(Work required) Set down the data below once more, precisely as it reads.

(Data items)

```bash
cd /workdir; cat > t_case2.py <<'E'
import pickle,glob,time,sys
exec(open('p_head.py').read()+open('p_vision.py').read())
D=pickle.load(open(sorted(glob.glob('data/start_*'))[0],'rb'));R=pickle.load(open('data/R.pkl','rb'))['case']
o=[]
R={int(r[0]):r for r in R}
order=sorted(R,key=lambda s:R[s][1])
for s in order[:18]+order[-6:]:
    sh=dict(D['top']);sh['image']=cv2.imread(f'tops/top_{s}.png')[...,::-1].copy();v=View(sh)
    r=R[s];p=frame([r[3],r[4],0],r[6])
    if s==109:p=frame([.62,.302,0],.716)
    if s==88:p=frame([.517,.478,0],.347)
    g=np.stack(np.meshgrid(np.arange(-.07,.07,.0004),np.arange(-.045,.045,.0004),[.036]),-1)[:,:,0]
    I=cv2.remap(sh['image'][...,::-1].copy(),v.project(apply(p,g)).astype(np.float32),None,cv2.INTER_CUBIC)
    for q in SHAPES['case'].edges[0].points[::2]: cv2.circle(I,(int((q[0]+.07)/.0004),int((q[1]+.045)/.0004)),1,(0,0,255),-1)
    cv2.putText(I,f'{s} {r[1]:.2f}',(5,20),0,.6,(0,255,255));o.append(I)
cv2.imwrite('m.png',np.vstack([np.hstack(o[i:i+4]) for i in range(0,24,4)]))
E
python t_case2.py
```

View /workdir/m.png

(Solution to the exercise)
```bash
cd /workdir; cat > t_case2.py <<'E'
import pickle,glob,time,sys
exec(open('p_head.py').read()+open('p_vision.py').read())
D=pickle.load(open(sorted(glob.glob('data/start_*'))[0],'rb'));R=pickle.load(open('data/R.pkl','rb'))['case']
o=[]
R={int(r[0]):r for r in R}
order=sorted(R,key=lambda s:R[s][1])
for s in order[:18]+order[-6:]:
    sh=dict(D['top']);sh['image']=cv2.imread(f'tops/top_{s}.png')[...,::-1].copy();v=View(sh)
    r=R[s];p=frame([r[3],r[4],0],r[6])
    if s==109:p=frame([.62,.302,0],.716)
    if s==88:p=frame([.517,.478,0],.347)
    g=np.stack(np.meshgrid(np.arange(-.07,.07,.0004),np.arange(-.045,.045,.0004),[.036]),-1)[:,:,0]
    I=cv2.remap(sh['image'][...,::-1].copy(),v.project(apply(p,g)).astype(np.float32),None,cv2.INTER_CUBIC)
    for q in SHAPES['case'].edges[0].points[::2]: cv2.circle(I,(int((q[0]+.07)/.0004),int((q[1]+.045)/.0004)),1,(0,0,255),-1)
    cv2.putText(I,f'{s} {r[1]:.2f}',(5,20),0,.6,(0,255,255));o.append(I)
cv2.imwrite('m.png',np.vstack([np.hstack(o[i:i+4]) for i in range(0,24,4)]))
E
python t_case2.py
```

View /workdir/m.png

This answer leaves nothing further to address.